Полковник опорожнил недопитый стакан и мрачно ответил:
— Приведите.
Офицер щелкнул каблуками и исчез.
Огонь то затихал, то вновь вспыхивал, озаряя выщербленную пулями стену школы. Головешки зловеще шипели. Это был пир огня. Языки пламени то падали, то поднимались. Они словно танцевали какой-то дикий, жуткий танец. Полицейские поддерживали огонь, и пламя бушевало.
Из большинства домов села слышались стоны и плач женщин. Во дворах тревожно лаяли собаки. В ожидании новых арестов никто не спал. Вот на улице послышались шаги, громкие и злые голоса карателей. У окон домов замерли согбенные фигурки стариков. Кого же еще арестовали? Ведь, кажется, уже всех повстанцев расстреляли. К школе вели Искру. Неужели полковник передумал и приказал расстрелять и ее? Девушка медленно шла вдоль улицы, укутавшись в мужское пальто. За ней, стуча каблуками, шел офицер.
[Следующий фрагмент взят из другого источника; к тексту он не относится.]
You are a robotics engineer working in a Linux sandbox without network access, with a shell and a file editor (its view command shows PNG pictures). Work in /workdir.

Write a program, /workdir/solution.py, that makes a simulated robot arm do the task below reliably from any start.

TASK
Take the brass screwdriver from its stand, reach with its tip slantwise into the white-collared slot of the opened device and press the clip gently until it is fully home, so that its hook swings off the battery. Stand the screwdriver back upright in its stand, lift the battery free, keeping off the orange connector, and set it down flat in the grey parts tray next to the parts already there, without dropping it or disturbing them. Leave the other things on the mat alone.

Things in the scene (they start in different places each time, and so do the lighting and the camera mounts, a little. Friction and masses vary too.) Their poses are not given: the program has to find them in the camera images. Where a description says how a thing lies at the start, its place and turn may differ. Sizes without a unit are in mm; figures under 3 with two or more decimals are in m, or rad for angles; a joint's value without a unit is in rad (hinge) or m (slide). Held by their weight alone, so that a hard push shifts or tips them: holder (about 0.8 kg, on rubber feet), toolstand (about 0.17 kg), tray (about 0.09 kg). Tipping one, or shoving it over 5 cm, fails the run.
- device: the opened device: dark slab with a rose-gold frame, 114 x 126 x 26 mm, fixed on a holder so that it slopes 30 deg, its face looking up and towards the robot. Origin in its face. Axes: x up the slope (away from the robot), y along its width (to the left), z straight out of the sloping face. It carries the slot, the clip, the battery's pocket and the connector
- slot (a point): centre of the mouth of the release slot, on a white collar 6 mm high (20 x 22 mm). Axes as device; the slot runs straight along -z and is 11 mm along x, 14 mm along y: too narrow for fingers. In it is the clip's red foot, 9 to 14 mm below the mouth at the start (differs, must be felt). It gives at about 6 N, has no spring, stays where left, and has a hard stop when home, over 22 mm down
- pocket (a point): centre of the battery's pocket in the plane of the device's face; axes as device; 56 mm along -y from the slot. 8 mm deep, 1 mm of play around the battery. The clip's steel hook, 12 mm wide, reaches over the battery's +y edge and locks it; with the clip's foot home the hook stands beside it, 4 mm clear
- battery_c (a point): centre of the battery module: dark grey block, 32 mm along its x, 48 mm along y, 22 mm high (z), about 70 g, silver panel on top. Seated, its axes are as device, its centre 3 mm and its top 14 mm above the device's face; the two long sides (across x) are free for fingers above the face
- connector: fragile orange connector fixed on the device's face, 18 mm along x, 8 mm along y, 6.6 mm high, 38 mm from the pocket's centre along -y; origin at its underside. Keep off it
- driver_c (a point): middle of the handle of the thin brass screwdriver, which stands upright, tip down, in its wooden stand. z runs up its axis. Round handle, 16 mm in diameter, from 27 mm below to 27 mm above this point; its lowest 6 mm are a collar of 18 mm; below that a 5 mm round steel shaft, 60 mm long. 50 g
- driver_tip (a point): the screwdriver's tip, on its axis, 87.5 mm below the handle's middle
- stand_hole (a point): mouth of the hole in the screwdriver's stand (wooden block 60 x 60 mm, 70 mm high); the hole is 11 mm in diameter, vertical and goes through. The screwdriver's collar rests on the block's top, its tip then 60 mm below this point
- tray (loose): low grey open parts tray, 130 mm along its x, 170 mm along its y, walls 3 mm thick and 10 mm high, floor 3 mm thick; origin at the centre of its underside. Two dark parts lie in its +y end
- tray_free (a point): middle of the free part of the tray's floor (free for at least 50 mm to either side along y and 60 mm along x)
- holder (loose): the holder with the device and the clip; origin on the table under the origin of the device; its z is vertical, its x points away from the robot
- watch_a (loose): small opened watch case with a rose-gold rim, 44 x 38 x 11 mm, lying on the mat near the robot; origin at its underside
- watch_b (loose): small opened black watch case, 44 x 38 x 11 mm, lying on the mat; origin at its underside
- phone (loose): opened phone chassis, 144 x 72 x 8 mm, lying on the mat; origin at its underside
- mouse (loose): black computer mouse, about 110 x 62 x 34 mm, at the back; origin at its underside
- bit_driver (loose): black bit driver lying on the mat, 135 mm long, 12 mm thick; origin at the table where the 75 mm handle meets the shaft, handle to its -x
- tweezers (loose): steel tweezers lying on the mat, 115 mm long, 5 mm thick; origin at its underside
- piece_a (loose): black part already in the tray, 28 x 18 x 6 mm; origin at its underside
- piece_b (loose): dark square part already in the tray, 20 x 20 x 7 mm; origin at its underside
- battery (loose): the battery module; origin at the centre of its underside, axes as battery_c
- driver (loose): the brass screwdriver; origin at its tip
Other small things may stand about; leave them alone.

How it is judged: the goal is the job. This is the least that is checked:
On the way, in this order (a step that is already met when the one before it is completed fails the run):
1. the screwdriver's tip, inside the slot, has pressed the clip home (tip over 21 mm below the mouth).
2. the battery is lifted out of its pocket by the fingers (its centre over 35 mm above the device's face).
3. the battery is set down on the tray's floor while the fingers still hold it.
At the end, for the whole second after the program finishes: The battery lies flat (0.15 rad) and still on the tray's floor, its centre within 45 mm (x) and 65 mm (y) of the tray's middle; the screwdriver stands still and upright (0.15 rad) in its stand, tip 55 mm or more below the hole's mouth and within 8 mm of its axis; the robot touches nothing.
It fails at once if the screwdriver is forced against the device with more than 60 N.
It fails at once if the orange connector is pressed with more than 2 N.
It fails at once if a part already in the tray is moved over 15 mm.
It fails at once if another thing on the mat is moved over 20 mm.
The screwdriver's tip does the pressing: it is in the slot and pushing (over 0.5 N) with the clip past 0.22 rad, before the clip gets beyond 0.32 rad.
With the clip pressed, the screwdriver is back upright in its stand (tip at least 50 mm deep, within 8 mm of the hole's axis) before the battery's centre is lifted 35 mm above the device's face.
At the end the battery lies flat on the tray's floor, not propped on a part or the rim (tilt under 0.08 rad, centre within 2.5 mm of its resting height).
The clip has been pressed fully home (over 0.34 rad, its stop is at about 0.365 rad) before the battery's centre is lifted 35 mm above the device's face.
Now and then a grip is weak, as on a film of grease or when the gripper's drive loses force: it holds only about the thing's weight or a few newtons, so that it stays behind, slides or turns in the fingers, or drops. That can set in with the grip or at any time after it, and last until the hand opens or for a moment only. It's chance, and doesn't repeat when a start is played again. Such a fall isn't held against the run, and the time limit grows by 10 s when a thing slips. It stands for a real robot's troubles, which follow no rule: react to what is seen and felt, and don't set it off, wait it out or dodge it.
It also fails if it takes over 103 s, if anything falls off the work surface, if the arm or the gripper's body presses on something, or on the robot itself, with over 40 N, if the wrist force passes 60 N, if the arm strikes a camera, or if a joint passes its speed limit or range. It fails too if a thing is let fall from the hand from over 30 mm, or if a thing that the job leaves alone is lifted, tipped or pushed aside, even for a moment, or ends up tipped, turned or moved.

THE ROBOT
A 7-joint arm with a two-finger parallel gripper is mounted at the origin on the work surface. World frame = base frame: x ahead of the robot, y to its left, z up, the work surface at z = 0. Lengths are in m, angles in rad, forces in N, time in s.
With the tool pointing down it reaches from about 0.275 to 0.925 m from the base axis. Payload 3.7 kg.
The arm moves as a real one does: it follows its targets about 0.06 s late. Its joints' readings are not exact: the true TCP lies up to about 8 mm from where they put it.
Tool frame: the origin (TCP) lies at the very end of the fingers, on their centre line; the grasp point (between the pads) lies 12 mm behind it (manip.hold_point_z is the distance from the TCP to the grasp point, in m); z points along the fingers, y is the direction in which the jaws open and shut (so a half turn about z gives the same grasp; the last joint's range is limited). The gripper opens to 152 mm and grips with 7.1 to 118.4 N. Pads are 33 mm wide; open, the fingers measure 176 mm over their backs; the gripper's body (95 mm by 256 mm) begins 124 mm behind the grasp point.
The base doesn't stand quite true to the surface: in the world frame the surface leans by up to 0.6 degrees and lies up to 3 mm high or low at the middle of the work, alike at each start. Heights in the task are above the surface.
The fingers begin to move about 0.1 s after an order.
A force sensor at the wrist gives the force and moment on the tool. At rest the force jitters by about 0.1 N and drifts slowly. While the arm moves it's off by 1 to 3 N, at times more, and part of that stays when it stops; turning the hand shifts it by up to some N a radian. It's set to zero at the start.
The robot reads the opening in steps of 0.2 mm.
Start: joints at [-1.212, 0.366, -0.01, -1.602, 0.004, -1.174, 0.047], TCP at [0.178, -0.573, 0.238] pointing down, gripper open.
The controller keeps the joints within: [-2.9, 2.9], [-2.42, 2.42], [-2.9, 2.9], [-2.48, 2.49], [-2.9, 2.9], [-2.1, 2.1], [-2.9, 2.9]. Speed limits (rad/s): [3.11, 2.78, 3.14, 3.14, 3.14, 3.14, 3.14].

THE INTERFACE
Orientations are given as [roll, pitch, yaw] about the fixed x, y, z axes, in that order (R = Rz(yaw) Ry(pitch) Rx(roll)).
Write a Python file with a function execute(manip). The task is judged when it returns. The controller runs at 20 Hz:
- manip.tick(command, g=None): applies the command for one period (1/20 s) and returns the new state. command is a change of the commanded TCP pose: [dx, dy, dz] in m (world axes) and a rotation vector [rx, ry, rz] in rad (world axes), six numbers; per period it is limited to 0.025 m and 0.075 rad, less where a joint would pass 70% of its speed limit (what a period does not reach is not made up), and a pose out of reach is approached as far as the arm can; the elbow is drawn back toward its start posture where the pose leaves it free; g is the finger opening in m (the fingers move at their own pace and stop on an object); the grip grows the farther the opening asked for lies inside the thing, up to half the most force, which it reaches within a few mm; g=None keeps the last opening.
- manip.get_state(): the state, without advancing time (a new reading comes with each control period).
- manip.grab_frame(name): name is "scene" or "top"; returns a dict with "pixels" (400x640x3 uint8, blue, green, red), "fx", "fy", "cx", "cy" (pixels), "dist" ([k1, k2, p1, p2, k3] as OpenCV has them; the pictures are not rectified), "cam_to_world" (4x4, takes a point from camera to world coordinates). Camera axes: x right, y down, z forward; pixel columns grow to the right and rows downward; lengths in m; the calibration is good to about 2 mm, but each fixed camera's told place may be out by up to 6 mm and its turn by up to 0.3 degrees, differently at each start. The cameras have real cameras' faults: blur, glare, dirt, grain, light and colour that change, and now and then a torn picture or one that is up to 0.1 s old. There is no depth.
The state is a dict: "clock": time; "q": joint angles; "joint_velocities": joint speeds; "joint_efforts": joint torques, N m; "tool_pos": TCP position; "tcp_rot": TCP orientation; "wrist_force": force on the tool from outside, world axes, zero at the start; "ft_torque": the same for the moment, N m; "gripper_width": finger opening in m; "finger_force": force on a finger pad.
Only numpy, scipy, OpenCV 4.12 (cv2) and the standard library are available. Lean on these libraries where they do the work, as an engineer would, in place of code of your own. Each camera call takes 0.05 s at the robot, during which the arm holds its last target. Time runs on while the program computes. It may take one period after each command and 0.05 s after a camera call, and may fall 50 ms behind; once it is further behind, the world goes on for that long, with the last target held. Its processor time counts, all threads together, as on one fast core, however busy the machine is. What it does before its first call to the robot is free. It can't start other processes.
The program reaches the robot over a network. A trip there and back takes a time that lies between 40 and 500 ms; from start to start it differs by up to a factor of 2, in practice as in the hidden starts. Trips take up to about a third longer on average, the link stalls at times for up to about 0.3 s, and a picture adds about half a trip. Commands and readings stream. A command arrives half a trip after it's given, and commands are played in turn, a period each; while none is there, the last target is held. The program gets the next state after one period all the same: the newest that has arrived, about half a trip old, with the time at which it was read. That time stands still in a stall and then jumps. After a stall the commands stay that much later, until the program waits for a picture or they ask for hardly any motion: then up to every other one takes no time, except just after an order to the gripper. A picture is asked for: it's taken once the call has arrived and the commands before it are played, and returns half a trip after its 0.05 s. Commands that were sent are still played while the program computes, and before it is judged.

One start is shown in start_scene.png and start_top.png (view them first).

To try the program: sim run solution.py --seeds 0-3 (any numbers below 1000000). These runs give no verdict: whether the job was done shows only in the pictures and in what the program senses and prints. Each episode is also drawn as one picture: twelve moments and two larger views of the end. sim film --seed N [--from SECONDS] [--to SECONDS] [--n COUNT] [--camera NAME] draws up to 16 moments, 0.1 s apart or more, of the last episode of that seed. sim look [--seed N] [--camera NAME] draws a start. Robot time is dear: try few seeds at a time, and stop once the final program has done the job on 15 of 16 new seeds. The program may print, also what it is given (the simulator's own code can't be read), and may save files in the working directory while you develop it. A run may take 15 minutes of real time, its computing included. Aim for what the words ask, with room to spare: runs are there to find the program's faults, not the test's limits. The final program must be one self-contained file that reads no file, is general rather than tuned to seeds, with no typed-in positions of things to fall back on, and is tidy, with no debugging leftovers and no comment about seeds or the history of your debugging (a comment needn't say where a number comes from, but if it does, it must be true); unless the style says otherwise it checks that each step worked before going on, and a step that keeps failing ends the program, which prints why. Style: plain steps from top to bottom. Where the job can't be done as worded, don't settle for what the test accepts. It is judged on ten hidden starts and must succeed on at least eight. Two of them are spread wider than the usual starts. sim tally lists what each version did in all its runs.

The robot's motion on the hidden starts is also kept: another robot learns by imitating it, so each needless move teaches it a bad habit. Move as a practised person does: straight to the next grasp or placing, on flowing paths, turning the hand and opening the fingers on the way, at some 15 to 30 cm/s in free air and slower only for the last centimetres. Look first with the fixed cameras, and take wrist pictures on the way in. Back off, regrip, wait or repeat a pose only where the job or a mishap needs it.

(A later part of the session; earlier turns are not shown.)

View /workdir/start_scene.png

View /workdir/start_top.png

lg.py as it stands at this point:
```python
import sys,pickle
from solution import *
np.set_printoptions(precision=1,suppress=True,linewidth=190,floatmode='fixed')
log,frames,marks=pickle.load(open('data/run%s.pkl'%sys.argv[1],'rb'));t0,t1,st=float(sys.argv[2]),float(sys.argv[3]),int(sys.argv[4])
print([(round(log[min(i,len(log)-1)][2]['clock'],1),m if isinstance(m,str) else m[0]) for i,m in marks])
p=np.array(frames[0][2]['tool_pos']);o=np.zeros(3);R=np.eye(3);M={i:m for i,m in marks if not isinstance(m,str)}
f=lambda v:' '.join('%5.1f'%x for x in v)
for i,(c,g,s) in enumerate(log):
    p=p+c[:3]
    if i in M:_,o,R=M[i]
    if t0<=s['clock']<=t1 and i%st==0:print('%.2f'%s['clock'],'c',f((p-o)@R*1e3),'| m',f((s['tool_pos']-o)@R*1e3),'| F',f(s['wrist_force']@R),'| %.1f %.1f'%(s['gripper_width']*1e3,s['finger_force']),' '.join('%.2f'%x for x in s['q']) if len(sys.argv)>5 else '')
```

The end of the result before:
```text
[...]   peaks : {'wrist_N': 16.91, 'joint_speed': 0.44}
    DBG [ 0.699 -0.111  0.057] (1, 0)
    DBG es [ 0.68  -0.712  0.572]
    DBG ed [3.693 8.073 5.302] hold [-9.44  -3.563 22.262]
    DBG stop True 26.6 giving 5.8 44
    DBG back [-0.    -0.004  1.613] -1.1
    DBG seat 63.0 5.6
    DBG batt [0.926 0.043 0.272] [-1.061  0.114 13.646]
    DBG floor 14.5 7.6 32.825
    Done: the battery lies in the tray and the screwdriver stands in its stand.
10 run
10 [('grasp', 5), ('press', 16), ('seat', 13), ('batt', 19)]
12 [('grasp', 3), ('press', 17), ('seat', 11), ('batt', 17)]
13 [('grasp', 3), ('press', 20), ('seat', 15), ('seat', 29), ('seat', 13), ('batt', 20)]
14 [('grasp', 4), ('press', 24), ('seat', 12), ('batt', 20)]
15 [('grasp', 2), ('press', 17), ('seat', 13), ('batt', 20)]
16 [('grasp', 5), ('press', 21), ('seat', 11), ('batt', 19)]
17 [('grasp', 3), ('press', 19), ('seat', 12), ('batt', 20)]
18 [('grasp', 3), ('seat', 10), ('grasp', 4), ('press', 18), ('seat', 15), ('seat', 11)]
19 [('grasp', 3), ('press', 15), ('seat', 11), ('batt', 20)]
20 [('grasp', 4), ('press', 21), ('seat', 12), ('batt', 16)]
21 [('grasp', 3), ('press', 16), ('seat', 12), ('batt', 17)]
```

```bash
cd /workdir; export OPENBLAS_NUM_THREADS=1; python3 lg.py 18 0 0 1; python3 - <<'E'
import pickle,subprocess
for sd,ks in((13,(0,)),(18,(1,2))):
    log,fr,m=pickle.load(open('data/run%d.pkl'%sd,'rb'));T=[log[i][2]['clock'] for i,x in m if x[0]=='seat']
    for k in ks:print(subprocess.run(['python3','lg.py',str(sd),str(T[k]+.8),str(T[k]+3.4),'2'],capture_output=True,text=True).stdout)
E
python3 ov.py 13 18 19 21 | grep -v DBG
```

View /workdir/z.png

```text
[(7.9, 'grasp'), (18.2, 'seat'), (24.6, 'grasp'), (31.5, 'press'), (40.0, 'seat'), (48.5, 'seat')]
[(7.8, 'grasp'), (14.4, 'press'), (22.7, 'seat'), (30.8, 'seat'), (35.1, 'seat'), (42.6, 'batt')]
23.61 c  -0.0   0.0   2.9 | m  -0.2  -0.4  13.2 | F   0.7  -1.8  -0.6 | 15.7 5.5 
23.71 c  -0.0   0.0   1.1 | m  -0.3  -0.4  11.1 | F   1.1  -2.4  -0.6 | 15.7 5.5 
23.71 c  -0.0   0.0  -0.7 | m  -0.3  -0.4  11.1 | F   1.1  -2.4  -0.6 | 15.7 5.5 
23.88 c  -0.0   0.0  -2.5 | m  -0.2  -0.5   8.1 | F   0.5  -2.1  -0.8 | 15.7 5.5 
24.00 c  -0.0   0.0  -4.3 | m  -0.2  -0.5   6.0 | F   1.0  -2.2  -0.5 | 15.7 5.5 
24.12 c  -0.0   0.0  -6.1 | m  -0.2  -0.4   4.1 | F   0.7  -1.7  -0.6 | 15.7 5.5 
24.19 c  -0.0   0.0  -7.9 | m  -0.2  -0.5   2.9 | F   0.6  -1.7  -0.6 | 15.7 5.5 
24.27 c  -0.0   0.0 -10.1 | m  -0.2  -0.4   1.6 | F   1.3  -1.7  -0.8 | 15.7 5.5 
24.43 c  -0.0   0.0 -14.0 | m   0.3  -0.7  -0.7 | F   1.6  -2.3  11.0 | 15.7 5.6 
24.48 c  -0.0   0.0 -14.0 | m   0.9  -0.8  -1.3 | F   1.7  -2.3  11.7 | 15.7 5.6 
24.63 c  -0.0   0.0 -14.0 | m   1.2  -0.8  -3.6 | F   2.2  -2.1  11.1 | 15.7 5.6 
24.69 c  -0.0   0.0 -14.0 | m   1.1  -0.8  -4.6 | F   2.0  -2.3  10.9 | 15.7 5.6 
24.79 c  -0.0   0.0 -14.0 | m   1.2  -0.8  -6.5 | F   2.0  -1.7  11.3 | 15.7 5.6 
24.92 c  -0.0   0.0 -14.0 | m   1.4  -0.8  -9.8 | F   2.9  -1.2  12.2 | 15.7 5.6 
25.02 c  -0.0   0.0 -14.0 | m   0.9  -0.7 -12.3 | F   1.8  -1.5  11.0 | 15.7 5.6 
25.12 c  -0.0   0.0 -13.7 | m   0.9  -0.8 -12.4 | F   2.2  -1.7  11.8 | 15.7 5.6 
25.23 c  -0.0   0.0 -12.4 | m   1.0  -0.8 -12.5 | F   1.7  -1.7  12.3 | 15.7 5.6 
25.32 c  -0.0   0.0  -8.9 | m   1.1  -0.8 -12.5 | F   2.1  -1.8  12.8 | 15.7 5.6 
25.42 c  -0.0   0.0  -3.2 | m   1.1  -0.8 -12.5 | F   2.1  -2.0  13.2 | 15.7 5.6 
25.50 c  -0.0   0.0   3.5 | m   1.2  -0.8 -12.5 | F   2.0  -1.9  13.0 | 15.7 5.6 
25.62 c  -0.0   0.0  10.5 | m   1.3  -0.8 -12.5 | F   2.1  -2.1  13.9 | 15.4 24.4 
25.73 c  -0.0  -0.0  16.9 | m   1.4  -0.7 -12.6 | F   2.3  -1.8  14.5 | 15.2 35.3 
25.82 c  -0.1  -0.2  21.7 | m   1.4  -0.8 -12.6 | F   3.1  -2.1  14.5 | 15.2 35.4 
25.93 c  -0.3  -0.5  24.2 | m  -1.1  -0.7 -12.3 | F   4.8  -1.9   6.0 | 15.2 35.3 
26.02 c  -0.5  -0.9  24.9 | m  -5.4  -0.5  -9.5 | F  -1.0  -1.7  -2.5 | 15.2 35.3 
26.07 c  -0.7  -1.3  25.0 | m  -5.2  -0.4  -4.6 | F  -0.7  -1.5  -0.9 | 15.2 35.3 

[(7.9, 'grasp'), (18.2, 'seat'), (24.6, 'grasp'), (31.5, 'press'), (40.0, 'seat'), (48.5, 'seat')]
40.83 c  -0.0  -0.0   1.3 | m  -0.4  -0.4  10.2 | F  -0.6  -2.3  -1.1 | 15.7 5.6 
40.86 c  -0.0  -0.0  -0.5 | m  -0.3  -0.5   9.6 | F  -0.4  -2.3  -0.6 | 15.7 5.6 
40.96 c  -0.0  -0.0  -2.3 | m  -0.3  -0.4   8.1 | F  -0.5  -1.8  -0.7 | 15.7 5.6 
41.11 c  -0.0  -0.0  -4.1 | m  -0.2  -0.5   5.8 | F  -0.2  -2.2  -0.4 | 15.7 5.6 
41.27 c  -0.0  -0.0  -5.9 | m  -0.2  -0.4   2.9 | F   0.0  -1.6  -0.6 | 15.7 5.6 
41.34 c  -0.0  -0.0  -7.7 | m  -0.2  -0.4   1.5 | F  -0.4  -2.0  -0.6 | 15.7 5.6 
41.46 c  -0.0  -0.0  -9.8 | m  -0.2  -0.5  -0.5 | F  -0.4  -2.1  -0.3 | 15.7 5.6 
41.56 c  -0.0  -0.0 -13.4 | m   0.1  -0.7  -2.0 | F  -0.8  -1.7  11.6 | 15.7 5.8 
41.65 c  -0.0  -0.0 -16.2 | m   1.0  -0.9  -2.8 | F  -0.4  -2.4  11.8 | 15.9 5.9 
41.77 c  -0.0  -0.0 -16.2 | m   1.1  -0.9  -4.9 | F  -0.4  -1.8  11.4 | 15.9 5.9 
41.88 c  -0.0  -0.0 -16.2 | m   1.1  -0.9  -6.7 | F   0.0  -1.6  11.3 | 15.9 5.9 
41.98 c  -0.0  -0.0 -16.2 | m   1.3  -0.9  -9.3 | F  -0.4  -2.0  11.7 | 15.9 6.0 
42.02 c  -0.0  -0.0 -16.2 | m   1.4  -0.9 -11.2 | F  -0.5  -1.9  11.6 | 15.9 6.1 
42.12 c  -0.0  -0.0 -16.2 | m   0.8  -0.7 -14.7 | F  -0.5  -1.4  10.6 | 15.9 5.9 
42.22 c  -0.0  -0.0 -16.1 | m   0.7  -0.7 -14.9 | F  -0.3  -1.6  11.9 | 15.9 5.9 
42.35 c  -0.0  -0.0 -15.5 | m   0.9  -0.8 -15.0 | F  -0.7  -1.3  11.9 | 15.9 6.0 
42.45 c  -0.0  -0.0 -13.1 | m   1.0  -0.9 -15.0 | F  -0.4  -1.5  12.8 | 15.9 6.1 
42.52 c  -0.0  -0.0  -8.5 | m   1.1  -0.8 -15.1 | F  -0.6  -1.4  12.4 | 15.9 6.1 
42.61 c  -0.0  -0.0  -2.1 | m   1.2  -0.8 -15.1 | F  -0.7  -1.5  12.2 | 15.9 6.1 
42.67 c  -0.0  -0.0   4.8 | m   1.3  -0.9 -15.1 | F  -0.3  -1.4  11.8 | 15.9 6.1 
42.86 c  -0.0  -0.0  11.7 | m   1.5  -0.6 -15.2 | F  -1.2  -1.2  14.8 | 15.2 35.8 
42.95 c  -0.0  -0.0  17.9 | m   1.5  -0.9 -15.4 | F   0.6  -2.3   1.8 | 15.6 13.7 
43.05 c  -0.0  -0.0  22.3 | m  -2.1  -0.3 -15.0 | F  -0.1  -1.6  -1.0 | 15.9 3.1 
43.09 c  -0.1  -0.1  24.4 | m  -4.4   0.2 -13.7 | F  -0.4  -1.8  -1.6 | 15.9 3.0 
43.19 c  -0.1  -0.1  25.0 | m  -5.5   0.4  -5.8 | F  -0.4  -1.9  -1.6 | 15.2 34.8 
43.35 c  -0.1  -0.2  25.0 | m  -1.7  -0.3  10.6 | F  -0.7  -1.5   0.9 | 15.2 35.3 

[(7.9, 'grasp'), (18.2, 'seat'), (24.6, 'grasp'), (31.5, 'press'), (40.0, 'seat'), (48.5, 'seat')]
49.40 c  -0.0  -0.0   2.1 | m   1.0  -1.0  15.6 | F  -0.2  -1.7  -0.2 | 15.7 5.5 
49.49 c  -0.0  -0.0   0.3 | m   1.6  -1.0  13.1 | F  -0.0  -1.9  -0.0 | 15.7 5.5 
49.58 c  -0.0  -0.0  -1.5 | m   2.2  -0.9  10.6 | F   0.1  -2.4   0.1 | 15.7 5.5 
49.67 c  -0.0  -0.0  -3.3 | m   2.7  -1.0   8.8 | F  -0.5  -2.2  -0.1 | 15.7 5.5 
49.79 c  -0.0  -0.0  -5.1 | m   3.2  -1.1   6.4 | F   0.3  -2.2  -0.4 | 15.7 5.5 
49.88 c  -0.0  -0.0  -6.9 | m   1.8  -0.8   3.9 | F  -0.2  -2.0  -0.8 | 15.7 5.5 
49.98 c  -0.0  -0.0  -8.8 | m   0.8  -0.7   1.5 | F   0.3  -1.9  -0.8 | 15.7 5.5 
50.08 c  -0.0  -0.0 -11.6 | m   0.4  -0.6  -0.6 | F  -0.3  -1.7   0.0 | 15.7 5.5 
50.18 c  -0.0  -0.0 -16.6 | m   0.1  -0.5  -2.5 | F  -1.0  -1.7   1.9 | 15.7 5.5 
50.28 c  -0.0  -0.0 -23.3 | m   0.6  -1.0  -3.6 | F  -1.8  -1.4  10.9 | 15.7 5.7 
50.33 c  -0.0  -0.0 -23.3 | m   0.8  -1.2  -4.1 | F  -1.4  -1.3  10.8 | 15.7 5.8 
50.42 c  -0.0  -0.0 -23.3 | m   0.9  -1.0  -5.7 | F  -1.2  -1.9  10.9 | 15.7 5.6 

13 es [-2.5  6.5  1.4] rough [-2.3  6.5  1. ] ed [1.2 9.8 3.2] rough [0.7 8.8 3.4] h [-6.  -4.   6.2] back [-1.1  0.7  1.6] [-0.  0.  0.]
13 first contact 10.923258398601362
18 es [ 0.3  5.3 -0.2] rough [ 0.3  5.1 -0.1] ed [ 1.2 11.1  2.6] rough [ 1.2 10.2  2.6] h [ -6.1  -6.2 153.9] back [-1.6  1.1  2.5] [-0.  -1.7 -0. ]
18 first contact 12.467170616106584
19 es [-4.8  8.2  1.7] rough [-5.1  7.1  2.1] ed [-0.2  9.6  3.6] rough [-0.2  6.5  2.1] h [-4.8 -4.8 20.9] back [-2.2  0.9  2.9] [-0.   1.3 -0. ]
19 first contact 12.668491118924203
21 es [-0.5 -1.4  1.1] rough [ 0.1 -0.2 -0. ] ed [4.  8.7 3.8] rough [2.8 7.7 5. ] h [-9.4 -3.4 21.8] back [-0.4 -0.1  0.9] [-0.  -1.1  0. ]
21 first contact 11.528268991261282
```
— Где ты спрятала знамя, сознавайся, — допытывался он. Каждый раз, когда девушка замедляла шаг, он грубо толкал ее вперед. — Ты его спрятала. А сама в красном платке, словно со знаменем, вошла в село. Так ведь было?
Искра молчала. Ей казалось, что из окон домов кто-то внимательно следит за ней и офицером. Попробуй он только тронь ее, сразу же получит по затылку. Остались же живые мужчины в этом селе, не все же перебиты. И она шла в зареве огня, шла гордо, хотя и знала, что ей грозит смертельная опасность.
— Вот она, господин полковник. Не хотела идти. Я, говорит, помилована. Нечего меня больше судить. Я ее силой вытащил. Тот, кто помиловал, говорю, посмотреть хочет на тебя поближе.
Искра стояла в стороне, склонив голову. Она чувствовала на себе взгляды пьяной солдатни.
— Ну, ты, подойди! — крикнул офицер и схватил ее за воротник. — Что вы за люди, коммунисты! Вам жизнь даруют, а вы спасибо сказать не хотите.
Девушка вздрогнула, почувствовав прикосновение омерзительных пальцев.
— Иди сюда и не строй из себя святую. С командирами повстанцев любовь крутила, а здесь упираешься, не хочешь руку поцеловать своему спасителю.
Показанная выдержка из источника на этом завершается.